Еще лакомились служители церкви, поэты, аристократы, да и простой, но зажиточный люд трюфелями. «Роскошь юных лет!» – восклицал Пушкин и был, видимо, прав. Я никогда эти подземные грибы не находил и не пробовал. Но, говорят, «фазан, начиненный трюфелями, – поэма!», а «свежая, нежнейшая семга, завернутая в воздушный, невесомый блин, политый густым соусом с трюфелями есть райское блюдо, наполняющее вас незабываемым восторгом». Не случайно деревни, близлежащие Троице-Сергиевской лавре, снабжали этот благословенный центр Православного мира и всю Москву трюфелями, собирая подчас более 400 пудов этого деликатеса.

Это я про патриаршьи грибы или царские речь веду, но и плебейские (по названию) грибы есть радость русского человека. Вкушали, скажем, молочай? Только именно молоденький, старый молочай отдает селедкой. Гриб редкий, любящий хвойный лес и известковую почву, но как хорош даже в сыром виде с солью (оказывается, не только рыжики хороши сырые!) или поджаренный в кипящем масле. А вешенки? – не хуже шампиньонов; гриб, произрастающий обычно на стволах отмерших лиственниц, не замечаемый торопливыми грибниками-дилетантами, скромняга, живущий большими семьями-колониями, полезный, как мало кто из его собратьев, труженик – прекрасен в любом виде (как и в случае с опятами, употребляют только шляпки вешенок: ножки очень жесткие): и жареный, и соленый, и сушеный, и маринованный, и с водкой, и с портвейном, и с самогоном… Возьмите хотя бы ещё сморчки (разве можно сравнить такое именование с «рыжиками», с этим ласково-уменьшительным окончанием!). Сморчок сморчком, казалось бы, ан нет: чудный весенний гриб с ароматом просыпающегося леса, ещё остатков талого снега, ландышей. И что может быть прекрасней русской кулебяки со сморчками и мясом, прослаиваемой пресными блинчиками, или гречневой каши со сморчками.
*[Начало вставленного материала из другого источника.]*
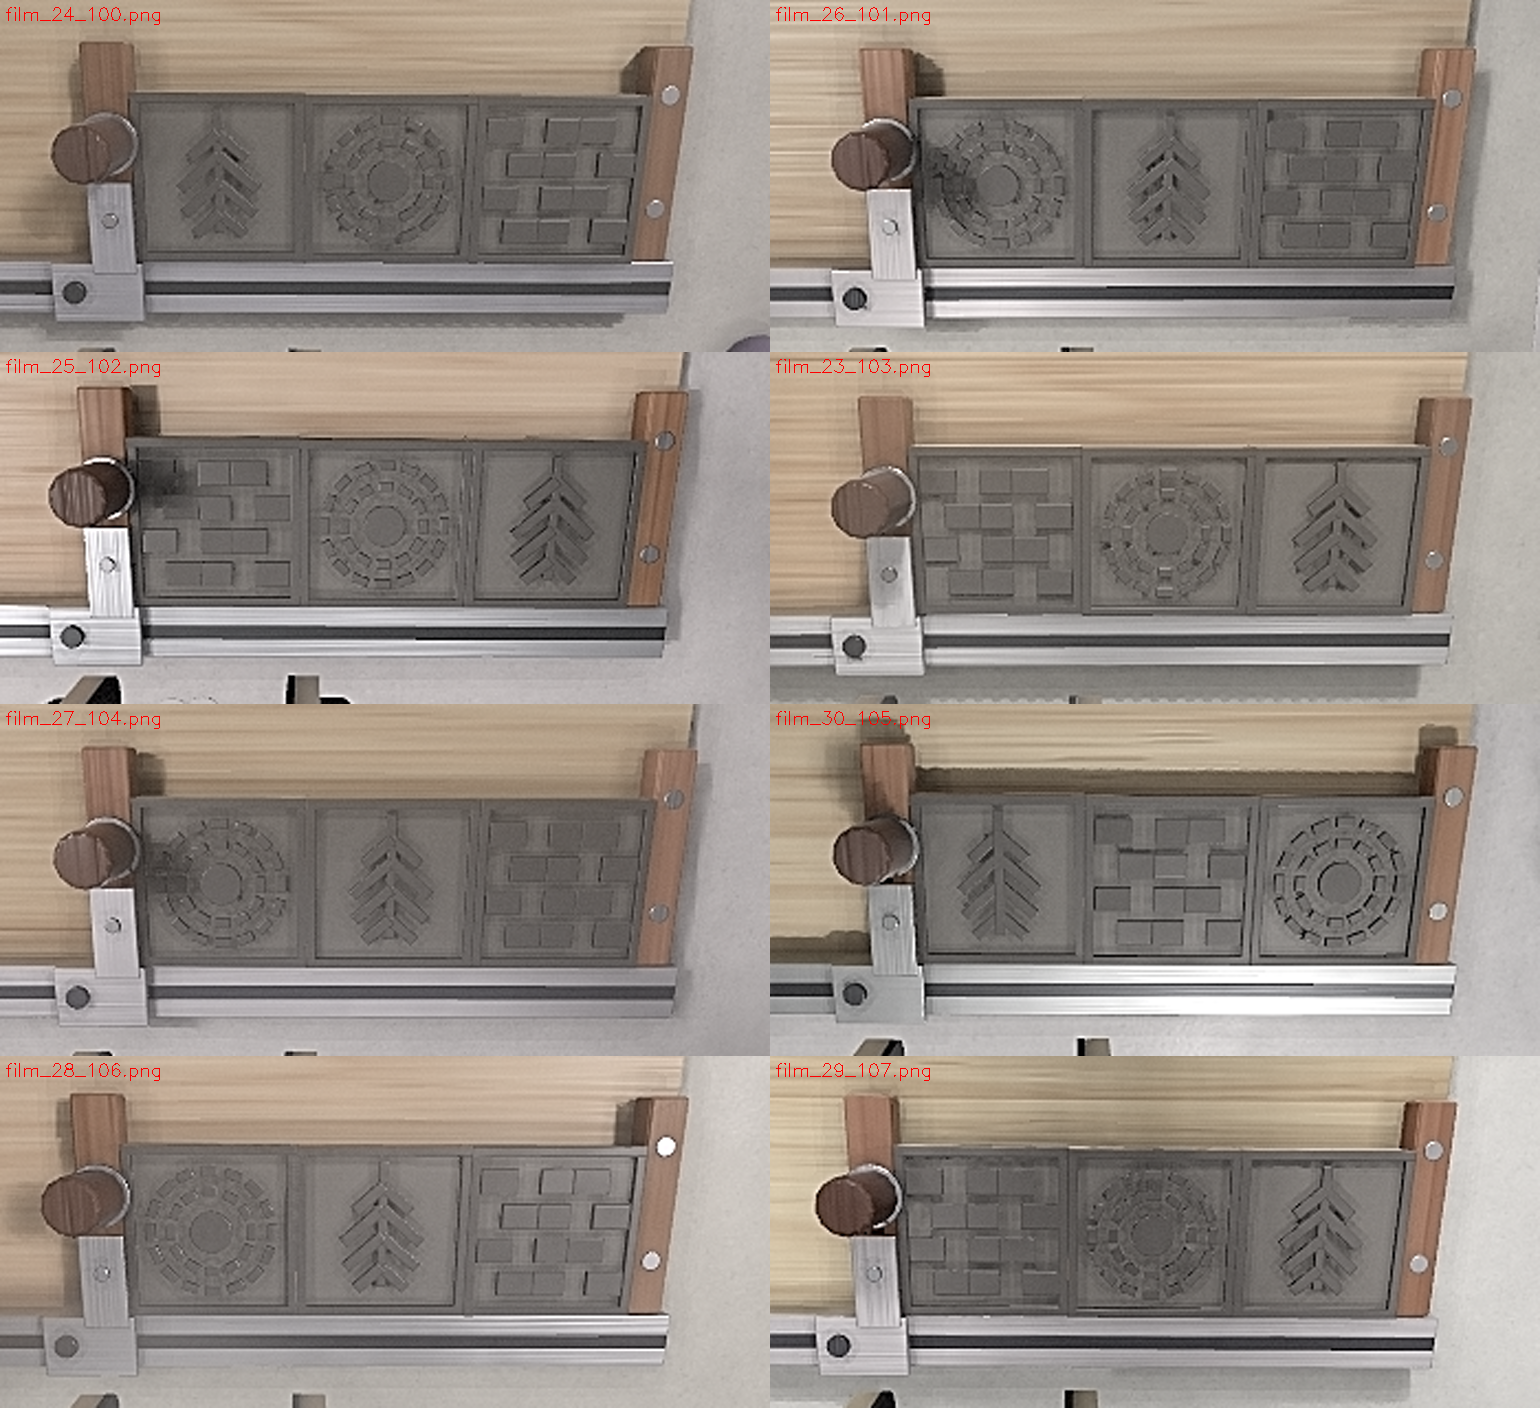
С чего взял любезный Александр Дюма-отец, что римляне могли поверить в отравление кардинала Спада Александром Шестым Борджиа сморчками – «Монте-Кристо», небось, не забыли? Французы с итальянцами все же невежды в грибах. Хотя в трюфелях толк знали, не откажешь: «трюфель придает пылкость, улучшает кровообращение и делает кожу чувствительной к ласке», а «мужчинам сообщает энергию в искусстве любви».

Ну да ладно. Я не стремлюсь достичь высот Елены Ивановны Бурман, в замужестве – Молоховец. И опыта нет, и дарований нет, и не писал я никогда «Подарка молодым хозяйкам, или Средства к уменьшению расходов в домашнем хозяйстве», и прислуги я не имею (помните: Когда мясо при костях сварится, снять его, изрубить и употребить на фарш для пирожков, караваев, подаваемых к супу, на форшмак и т. п. или отдать прислуге». Или: «Каждые 10–15 минут сливать в горшочек растопленный жир, пока весь не растопится и не останутся одни шкварки, которые отдать прислуге к какой-нибудь каше». – Что может быть вкуснее этих шкварок? Сам бы ел, хоть и не в прислуге состою). Да и пишу я о восторгах души, а не желудка. Хотя… Хотя связаны же эти две субстанции.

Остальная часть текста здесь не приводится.